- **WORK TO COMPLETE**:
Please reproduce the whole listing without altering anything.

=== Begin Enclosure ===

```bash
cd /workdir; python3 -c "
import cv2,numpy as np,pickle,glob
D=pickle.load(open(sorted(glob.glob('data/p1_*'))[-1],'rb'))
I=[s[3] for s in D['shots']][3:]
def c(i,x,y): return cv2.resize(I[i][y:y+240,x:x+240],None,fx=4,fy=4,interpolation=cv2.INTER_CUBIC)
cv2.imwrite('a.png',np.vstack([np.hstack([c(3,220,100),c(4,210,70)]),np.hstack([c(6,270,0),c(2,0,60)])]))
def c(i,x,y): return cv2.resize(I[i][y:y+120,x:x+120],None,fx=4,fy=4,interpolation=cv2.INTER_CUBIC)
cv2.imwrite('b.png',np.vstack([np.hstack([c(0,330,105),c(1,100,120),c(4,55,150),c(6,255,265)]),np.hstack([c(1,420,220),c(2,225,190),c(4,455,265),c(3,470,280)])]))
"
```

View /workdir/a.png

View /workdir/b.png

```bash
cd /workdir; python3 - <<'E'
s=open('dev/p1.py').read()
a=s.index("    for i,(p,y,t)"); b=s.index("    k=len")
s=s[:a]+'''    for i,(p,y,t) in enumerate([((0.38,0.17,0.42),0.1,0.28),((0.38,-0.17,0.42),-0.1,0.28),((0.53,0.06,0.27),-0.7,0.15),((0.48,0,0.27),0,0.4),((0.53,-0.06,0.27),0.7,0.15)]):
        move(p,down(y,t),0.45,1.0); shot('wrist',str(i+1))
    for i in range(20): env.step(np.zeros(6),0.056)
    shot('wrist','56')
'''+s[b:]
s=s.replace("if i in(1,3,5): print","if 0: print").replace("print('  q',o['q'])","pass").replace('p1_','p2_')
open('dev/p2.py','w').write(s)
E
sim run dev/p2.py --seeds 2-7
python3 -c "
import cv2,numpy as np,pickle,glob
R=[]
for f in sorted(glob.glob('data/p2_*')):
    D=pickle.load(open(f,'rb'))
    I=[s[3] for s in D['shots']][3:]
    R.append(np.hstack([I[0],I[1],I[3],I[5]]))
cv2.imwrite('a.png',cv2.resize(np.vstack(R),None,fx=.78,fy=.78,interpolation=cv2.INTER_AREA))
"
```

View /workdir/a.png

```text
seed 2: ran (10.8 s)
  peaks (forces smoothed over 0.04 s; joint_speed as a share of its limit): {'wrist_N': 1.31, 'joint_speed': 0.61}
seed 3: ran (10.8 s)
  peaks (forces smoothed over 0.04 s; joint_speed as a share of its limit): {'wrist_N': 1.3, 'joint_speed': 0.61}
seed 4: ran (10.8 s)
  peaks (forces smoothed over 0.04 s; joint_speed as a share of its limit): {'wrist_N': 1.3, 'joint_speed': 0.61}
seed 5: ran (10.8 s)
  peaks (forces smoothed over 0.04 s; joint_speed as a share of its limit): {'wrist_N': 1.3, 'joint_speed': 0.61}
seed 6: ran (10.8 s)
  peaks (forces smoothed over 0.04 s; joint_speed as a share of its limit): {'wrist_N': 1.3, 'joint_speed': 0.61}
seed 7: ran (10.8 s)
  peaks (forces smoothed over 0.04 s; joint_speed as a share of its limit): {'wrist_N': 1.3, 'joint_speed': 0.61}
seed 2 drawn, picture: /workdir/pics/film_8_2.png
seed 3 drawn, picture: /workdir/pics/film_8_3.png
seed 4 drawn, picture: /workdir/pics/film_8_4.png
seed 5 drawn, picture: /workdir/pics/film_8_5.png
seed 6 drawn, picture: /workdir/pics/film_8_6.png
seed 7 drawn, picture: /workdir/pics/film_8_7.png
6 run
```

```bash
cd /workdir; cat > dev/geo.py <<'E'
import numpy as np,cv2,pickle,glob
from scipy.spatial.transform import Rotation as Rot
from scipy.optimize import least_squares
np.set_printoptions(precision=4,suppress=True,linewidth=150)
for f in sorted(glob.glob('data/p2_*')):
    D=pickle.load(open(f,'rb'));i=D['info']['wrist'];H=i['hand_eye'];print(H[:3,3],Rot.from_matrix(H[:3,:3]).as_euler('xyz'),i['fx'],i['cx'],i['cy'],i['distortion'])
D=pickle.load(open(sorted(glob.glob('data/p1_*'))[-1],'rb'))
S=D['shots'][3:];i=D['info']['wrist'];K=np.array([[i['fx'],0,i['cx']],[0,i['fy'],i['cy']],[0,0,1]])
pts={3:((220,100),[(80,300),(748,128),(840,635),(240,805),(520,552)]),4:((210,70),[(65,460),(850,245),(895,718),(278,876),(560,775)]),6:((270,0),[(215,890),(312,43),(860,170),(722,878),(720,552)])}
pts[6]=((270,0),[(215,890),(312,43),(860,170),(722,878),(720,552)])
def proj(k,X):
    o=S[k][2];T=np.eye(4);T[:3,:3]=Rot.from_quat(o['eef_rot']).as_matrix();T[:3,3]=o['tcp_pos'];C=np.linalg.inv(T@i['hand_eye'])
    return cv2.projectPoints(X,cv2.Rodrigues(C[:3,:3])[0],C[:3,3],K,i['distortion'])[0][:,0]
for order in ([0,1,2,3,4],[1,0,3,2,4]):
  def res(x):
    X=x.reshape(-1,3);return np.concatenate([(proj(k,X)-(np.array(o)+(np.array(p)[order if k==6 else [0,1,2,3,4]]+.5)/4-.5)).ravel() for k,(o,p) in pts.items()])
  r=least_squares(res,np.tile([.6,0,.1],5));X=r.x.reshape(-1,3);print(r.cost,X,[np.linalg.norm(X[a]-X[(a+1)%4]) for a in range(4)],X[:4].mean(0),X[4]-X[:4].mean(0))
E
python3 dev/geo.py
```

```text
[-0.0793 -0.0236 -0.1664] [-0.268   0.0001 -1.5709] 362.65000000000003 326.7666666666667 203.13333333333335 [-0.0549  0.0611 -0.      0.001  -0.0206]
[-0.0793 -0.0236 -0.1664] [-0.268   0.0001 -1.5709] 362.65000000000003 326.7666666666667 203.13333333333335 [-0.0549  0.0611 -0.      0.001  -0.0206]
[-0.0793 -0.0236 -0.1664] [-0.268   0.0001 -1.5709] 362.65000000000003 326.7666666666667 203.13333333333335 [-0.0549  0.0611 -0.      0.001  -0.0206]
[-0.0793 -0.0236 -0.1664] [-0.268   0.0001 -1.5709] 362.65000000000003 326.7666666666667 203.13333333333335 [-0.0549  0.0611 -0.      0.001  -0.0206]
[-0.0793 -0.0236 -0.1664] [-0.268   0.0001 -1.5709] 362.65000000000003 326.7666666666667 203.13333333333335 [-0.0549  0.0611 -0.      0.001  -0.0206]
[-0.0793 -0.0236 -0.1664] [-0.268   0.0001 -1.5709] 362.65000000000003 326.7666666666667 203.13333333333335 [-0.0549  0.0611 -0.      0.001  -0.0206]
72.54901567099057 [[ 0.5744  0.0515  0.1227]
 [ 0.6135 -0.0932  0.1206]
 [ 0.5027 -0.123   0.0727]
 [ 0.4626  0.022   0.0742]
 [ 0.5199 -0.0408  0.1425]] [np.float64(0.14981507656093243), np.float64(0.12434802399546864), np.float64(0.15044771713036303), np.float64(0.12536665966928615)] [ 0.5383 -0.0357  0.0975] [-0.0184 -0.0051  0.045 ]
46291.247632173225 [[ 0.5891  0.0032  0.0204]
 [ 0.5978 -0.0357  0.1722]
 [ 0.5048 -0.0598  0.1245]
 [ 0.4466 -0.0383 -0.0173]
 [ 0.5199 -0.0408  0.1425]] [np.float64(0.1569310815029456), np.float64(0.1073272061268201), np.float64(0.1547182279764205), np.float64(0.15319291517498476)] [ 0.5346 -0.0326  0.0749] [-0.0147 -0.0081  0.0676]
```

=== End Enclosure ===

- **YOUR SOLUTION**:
```bash
cd /workdir; python3 -c "
import cv2,numpy as np,pickle,glob
D=pickle.load(open(sorted(glob.glob('data/p1_*'))[-1],'rb'))
I=[s[3] for s in D['shots']][3:]
def c(i,x,y): return cv2.resize(I[i][y:y+240,x:x+240],None,fx=4,fy=4,interpolation=cv2.INTER_CUBIC)
cv2.imwrite('a.png',np.vstack([np.hstack([c(3,220,100),c(4,210,70)]),np.hstack([c(6,270,0),c(2,0,60)])]))
def c(i,x,y): return cv2.resize(I[i][y:y+120,x:x+120],None,fx=4,fy=4,interpolation=cv2.INTER_CUBIC)
cv2.imwrite('b.png',np.vstack([np.hstack([c(0,330,105),c(1,100,120),c(4,55,150),c(6,255,265)]),np.hstack([c(1,420,220),c(2,225,190),c(4,455,265),c(3,470,280)])]))
"
```

View /workdir/a.png

View /workdir/b.png

```bash
cd /workdir; python3 - <<'E'
s=open('dev/p1.py').read()
a=s.index("    for i,(p,y,t)"); b=s.index("    k=len")
s=s[:a]+'''    for i,(p,y,t) in enumerate([((0.38,0.17,0.42),0.1,0.28),((0.38,-0.17,0.42),-0.1,0.28),((0.53,0.06,0.27),-0.7,0.15),((0.48,0,0.27),0,0.4),((0.53,-0.06,0.27),0.7,0.15)]):
        move(p,down(y,t),0.45,1.0); shot('wrist',str(i+1))
    for i in range(20): env.step(np.zeros(6),0.056)
    shot('wrist','56')
'''+s[b:]
s=s.replace("if i in(1,3,5): print","if 0: print").replace("print('  q',o['q'])","pass").replace('p1_','p2_')
open('dev/p2.py','w').write(s)
E
sim run dev/p2.py --seeds 2-7
python3 -c "
import cv2,numpy as np,pickle,glob
R=[]
for f in sorted(glob.glob('data/p2_*')):
    D=pickle.load(open(f,'rb'))
    I=[s[3] for s in D['shots']][3:]
    R.append(np.hstack([I[0],I[1],I[3],I[5]]))
cv2.imwrite('a.png',cv2.resize(np.vstack(R),None,fx=.78,fy=.78,interpolation=cv2.INTER_AREA))
"
```

View /workdir/a.png

```text
seed 2: ran (10.8 s)
  peaks (forces smoothed over 0.04 s; joint_speed as a share of its limit): {'wrist_N': 1.31, 'joint_speed': 0.61}
seed 3: ran (10.8 s)
  peaks (forces smoothed over 0.04 s; joint_speed as a share of its limit): {'wrist_N': 1.3, 'joint_speed': 0.61}
seed 4: ran (10.8 s)
  peaks (forces smoothed over 0.04 s; joint_speed as a share of its limit): {'wrist_N': 1.3, 'joint_speed': 0.61}
seed 5: ran (10.8 s)
  peaks (forces smoothed over 0.04 s; joint_speed as a share of its limit): {'wrist_N': 1.3, 'joint_speed': 0.61}
seed 6: ran (10.8 s)
  peaks (forces smoothed over 0.04 s; joint_speed as a share of its limit): {'wrist_N': 1.3, 'joint_speed': 0.61}
seed 7: ran (10.8 s)
  peaks (forces smoothed over 0.04 s; joint_speed as a share of its limit): {'wrist_N': 1.3, 'joint_speed': 0.61}
seed 2 drawn, picture: /workdir/pics/film_8_2.png
seed 3 drawn, picture: /workdir/pics/film_8_3.png
seed 4 drawn, picture: /workdir/pics/film_8_4.png
seed 5 drawn, picture: /workdir/pics/film_8_5.png
seed 6 drawn, picture: /workdir/pics/film_8_6.png
seed 7 drawn, picture: /workdir/pics/film_8_7.png
6 run
```

```bash
cd /workdir; cat > dev/geo.py <<'E'
import numpy as np,cv2,pickle,glob
from scipy.spatial.transform import Rotation as Rot
from scipy.optimize import least_squares
np.set_printoptions(precision=4,suppress=True,linewidth=150)
for f in sorted(glob.glob('data/p2_*')):
    D=pickle.load(open(f,'rb'));i=D['info']['wrist'];H=i['hand_eye'];print(H[:3,3],Rot.from_matrix(H[:3,:3]).as_euler('xyz'),i['fx'],i['cx'],i['cy'],i['distortion'])
D=pickle.load(open(sorted(glob.glob('data/p1_*'))[-1],'rb'))
S=D['shots'][3:];i=D['info']['wrist'];K=np.array([[i['fx'],0,i['cx']],[0,i['fy'],i['cy']],[0,0,1]])
pts={3:((220,100),[(80,300),(748,128),(840,635),(240,805),(520,552)]),4:((210,70),[(65,460),(850,245),(895,718),(278,876),(560,775)]),6:((270,0),[(215,890),(312,43),(860,170),(722,878),(720,552)])}
pts[6]=((270,0),[(215,890),(312,43),(860,170),(722,878),(720,552)])
def proj(k,X):
    o=S[k][2];T=np.eye(4);T[:3,:3]=Rot.from_quat(o['eef_rot']).as_matrix();T[:3,3]=o['tcp_pos'];C=np.linalg.inv(T@i['hand_eye'])
    return cv2.projectPoints(X,cv2.Rodrigues(C[:3,:3])[0],C[:3,3],K,i['distortion'])[0][:,0]
for order in ([0,1,2,3,4],[1,0,3,2,4]):
  def res(x):
    X=x.reshape(-1,3);return np.concatenate([(proj(k,X)-(np.array(o)+(np.array(p)[order if k==6 else [0,1,2,3,4]]+.5)/4-.5)).ravel() for k,(o,p) in pts.items()])
  r=least_squares(res,np.tile([.6,0,.1],5));X=r.x.reshape(-1,3);print(r.cost,X,[np.linalg.norm(X[a]-X[(a+1)%4]) for a in range(4)],X[:4].mean(0),X[4]-X[:4].mean(0))
E
python3 dev/geo.py
```

```text
[-0.0793 -0.0236 -0.1664] [-0.268   0.0001 -1.5709] 362.65000000000003 326.7666666666667 203.13333333333335 [-0.0549  0.0611 -0.      0.001  -0.0206]
[-0.0793 -0.0236 -0.1664] [-0.268   0.0001 -1.5709] 362.65000000000003 326.7666666666667 203.13333333333335 [-0.0549  0.0611 -0.      0.001  -0.0206]
[-0.0793 -0.0236 -0.1664] [-0.268   0.0001 -1.5709] 362.65000000000003 326.7666666666667 203.13333333333335 [-0.0549  0.0611 -0.      0.001  -0.0206]
[-0.0793 -0.0236 -0.1664] [-0.268   0.0001 -1.5709] 362.65000000000003 326.7666666666667 203.13333333333335 [-0.0549  0.0611 -0.      0.001  -0.0206]
[-0.0793 -0.0236 -0.1664] [-0.268   0.0001 -1.5709] 362.65000000000003 326.7666666666667 203.13333333333335 [-0.0549  0.0611 -0.      0.001  -0.0206]
[-0.0793 -0.0236 -0.1664] [-0.268   0.0001 -1.5709] 362.65000000000003 326.7666666666667 203.13333333333335 [-0.0549  0.0611 -0.      0.001  -0.0206]
72.54901567099057 [[ 0.5744  0.0515  0.1227]
 [ 0.6135 -0.0932  0.1206]
 [ 0.5027 -0.123   0.0727]
 [ 0.4626  0.022   0.0742]
 [ 0.5199 -0.0408  0.1425]] [np.float64(0.14981507656093243), np.float64(0.12434802399546864), np.float64(0.15044771713036303), np.float64(0.12536665966928615)] [ 0.5383 -0.0357  0.0975] [-0.0184 -0.0051  0.045 ]
46291.247632173225 [[ 0.5891  0.0032  0.0204]
 [ 0.5978 -0.0357  0.1722]
 [ 0.5048 -0.0598  0.1245]
 [ 0.4466 -0.0383 -0.0173]
 [ 0.5199 -0.0408  0.1425]] [np.float64(0.1569310815029456), np.float64(0.1073272061268201), np.float64(0.1547182279764205), np.float64(0.15319291517498476)] [ 0.5346 -0.0326  0.0749] [-0.0147 -0.0081  0.0676]
```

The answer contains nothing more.